A medical center used a simple idea to reduce the number of opioids it prescribes to patients: It provided surgeons with guidelines on how many pain pills to send home with patients after a specific surgery.
The surgical department at Dartmouth-Hitchcock Medical Center in New Hampshire created guidelines that suggested surgeons limit prescriptions of opioid painkillers to a specific number based on the type of surgery a patient underwent, according to a new study published by the Annals of Surgery.
The result: Surgeons reduced prescriptions for opioid painkillers by an average of 53% while still providing effective pain relief for patients, the study found. That action, if replicated in other hospitals, could help curb the country’s opioid epidemic since drugs are overprescribed and those not used by patients may get diverted to other people, which is a major contributor to rising deaths from overdoses, Richard J. Barth, Jr., M.D., chief of general surgery, said in a study announcement.
Researchers found there was a wide variation in the number of opioids prescribed to patients who undergo the same surgery. For instance, doctors prescribed anywhere between 10 and 100 pills for patients undergoing gall bladder surgery. Barth said even veteran surgeons had no idea how many opioids to send home with patients.
To come up with guidelines, researchers evaluated 642 patients who underwent five common outpatient procedures and tabulated their opioid prescriptions and refills. They then conducted a phone survey to determine the number of pills patients actually took and found that most did not use all of the pain medicine and less than 2% of patients obtained refills.
They identified the number of pills that would supply the needs of 80% of patients undergoing each surgery. Using those numbers, surgeons can treat postoperative pain and decrease the number of opioids prescribed, the study concluded. Doctors were also encouraged to recommend patients use non-opioid painkillers.
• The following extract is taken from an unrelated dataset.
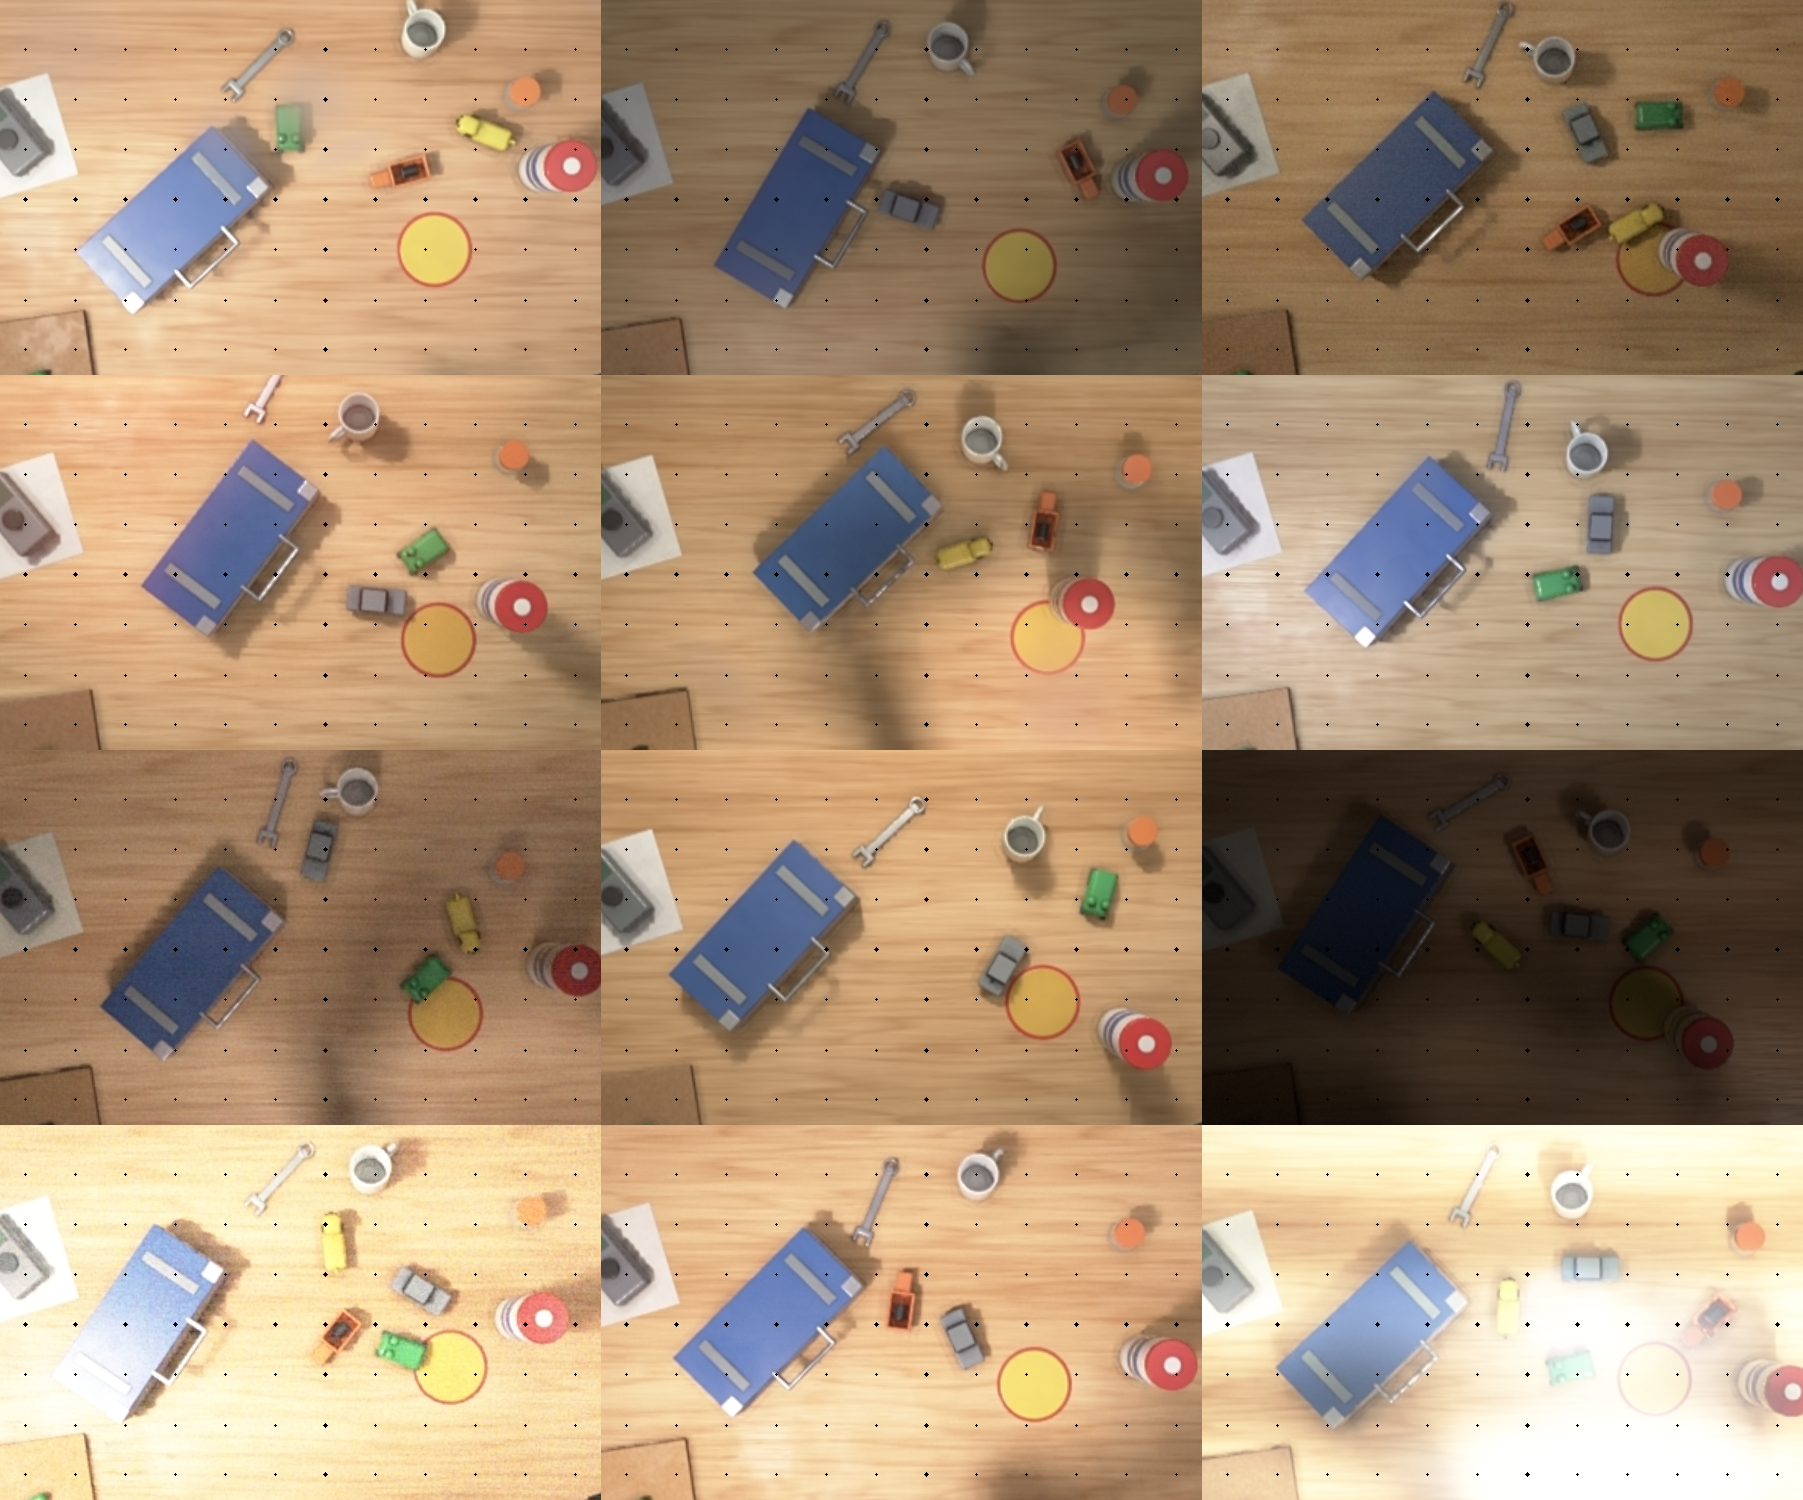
“Our ability to decrease opioid prescribing and use with an educational intervention at our institution implies that similar educational efforts at the state and national level will also be successful in markedly decreasing opioid prescribing by surgeons on a broader scale,” Barth wrote.
With drug overdoses continuing to rise as the leading cause of injury death in the U.S., the Centers for Medicare & Medicaid Services has made curbing the opioid epidemic a top priority. Research has also found that drug users often get their prescriptions from primary care providers.